Eh no, caro Mazzarri: stavolta l'hai fatta grossa!


Eh no, caro Mazzarri: stavolta l'hai fatta grossa!
16/02/2012, 12:02

“Se ritengo ingombranti le candidature di Lippi e Maradona alla panchina del Napoli? No, anzi… voglio prendermi questo merito: se il club azzurro oggi è così ambito, è merito mio e del mio staff e del lavoro che abbiamo svolto in questi anni, prendendo una squadra in grosse difficoltà e portandola dov'è oggi”.
Gonfia il petto Mazzarri, incurante delle critiche e dell’intolleranza di chi lo giudica “antipatico”. Mostratosi tronfio d’orgoglio per il lavoro svolto alle pendici del Vesuvio, peraltro giustamente, ma anche uomo di poca memoria, evidentemente.
Non solo, perché oltre ad essere smemorato, il nostro allenatore si è mostrato incredibilmente presuntuoso, sostenendo che Marcello Lippi e Diego Maradona sarebbero attratti dalla panchina azzurra per merito suo.
Una baggianata colossale, caro mister, ci consenta di dirglielo stavolta. Non perché il blasone del Napoli non sia cresciuto in questi due anni (è innegabile), ma perché quei due UOMINI (e lo scriviamo maiuscolo, badi bene) non sono certo legati alla città, che lei ha la fortuna momentaneamente di rappresentare, grazie al suo operato.
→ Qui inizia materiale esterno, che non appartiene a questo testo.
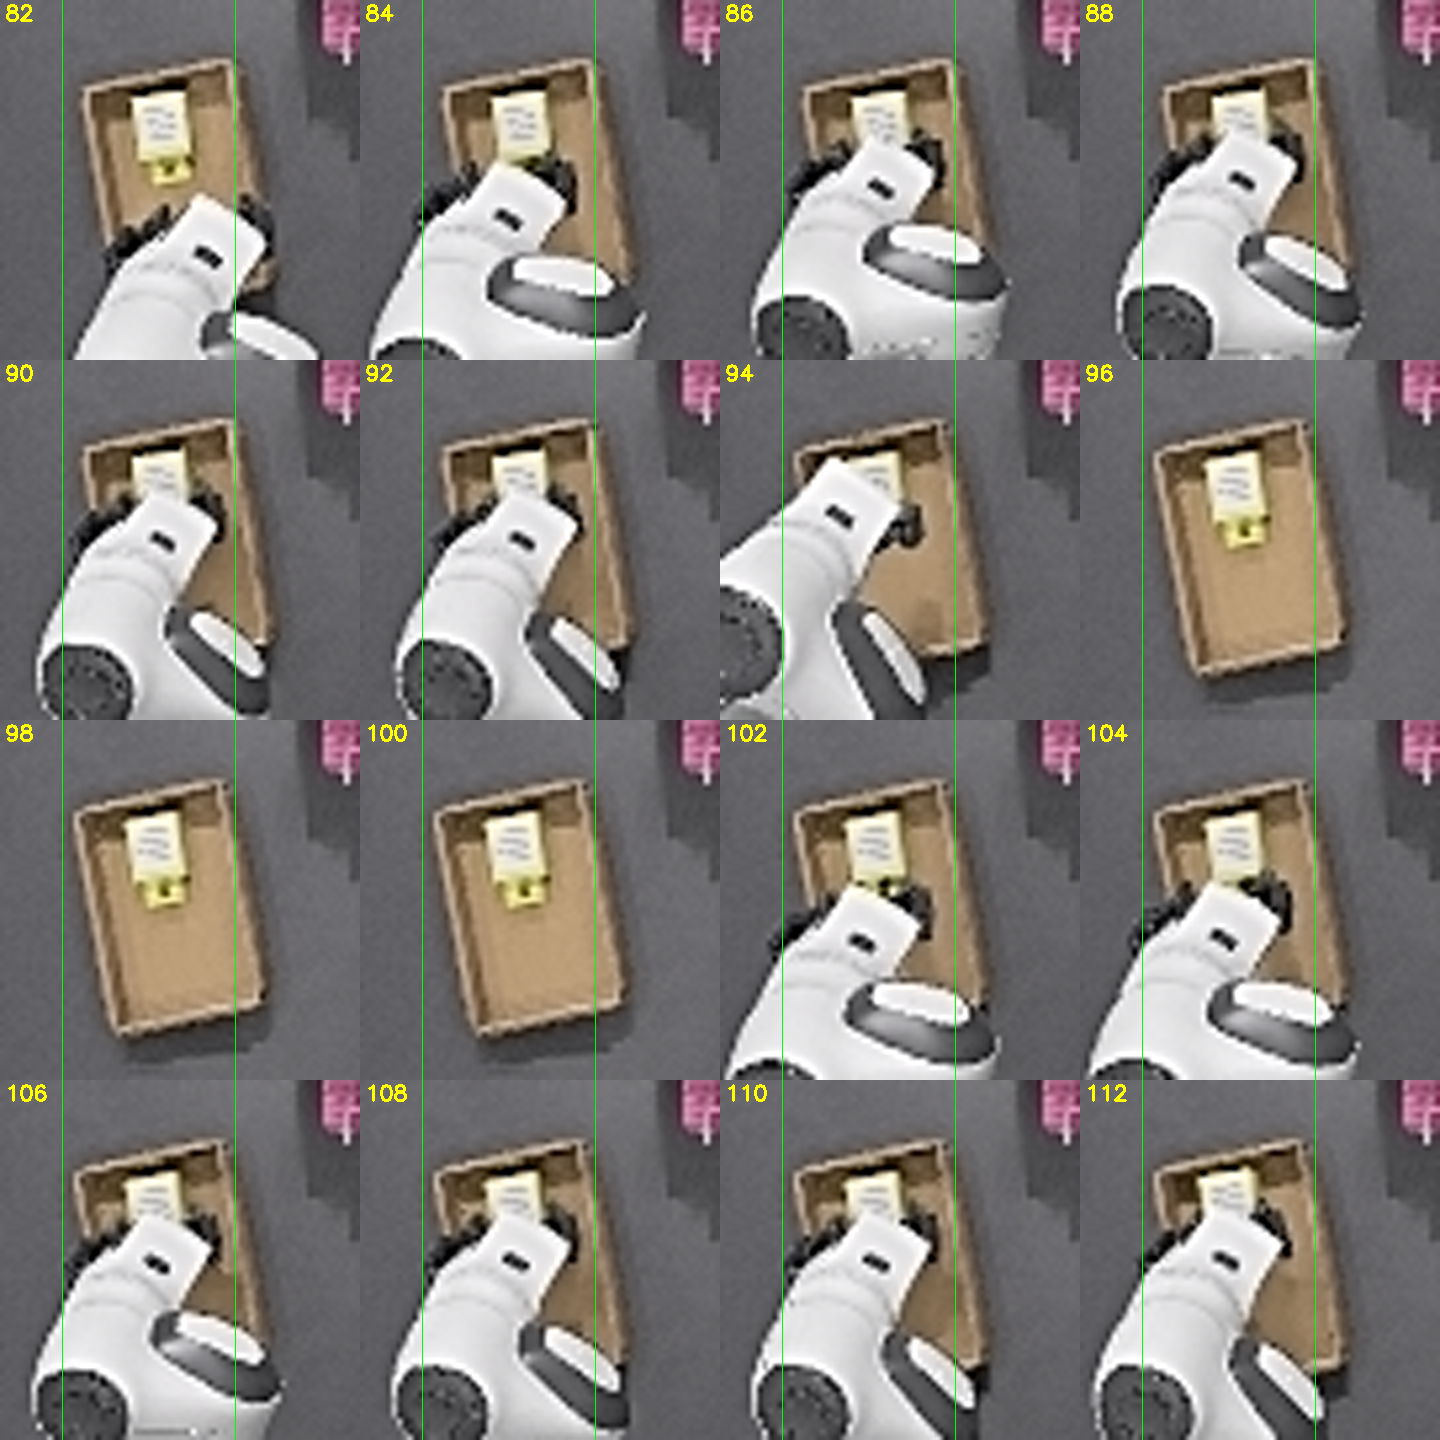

Già, perché se, caro mister, aprisse un po’ di più gli almanacchi e conoscesse la storia del calcio, saprebbe che sta parlando di due ex che ne hanno scritto pagine fondamentali. Uno, Maradona, ne è stato il Re incontrastato, un semi-Dio che qui viene adorato come fosse una divinità vera e propria. L’altro, Lippi, fu protagonista di una delle stagioni più convincenti del Napoli “recente”, nonché il Caronte capace di traghettare il calcio italiano, attraverso il lurido fiume di Calciopoli, dall’Inferno della vergogna al tetto del Mondo (2006, ndr).
Per questi e mille altri motivi che non ci va nemmeno di elencarle, caro mister, la invitiamo a parlare con più rispetto della storia e dell’appetibilità di questa città e di questa “piazza”.
Perché l’ammirazione per Napoli ha radici profonde e non nasce certo con lei. Se lo metta in testa…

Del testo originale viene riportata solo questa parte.